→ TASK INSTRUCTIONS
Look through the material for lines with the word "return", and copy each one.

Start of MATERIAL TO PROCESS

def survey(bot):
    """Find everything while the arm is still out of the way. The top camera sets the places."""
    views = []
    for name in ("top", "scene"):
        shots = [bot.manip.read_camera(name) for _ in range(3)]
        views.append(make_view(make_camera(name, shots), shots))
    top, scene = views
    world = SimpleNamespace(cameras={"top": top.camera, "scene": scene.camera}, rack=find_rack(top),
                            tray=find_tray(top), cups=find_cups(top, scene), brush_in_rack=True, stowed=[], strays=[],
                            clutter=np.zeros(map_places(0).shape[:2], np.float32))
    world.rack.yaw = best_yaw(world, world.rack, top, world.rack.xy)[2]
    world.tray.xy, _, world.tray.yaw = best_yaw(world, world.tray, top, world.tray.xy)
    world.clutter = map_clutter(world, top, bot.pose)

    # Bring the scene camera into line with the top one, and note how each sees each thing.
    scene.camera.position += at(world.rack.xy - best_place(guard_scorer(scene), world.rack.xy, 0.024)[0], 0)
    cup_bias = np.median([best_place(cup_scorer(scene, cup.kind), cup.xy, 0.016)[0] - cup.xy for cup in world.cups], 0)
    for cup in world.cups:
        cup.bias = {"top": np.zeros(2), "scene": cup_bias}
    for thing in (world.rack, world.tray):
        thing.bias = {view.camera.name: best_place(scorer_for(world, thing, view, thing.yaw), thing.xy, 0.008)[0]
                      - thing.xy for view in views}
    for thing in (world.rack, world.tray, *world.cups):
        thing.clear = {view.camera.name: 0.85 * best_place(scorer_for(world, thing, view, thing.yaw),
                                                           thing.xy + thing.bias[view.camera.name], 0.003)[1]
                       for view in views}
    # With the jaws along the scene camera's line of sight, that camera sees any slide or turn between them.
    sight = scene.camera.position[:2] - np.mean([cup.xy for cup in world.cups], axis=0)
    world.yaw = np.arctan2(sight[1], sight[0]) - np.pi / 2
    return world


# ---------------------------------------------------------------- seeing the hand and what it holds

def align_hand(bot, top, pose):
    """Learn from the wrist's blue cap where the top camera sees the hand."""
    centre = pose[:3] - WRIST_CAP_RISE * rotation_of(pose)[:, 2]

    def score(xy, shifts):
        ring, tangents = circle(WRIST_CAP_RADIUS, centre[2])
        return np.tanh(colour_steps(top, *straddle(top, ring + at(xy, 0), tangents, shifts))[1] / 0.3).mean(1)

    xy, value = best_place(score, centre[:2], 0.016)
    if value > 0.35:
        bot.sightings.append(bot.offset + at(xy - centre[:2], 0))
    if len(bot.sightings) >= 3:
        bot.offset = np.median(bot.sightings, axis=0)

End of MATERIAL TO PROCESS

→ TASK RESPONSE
    return world
        return np.tanh(colour_steps(top, *straddle(top, ring + at(xy, 0), tangents, shifts))[1] / 0.3).mean(1)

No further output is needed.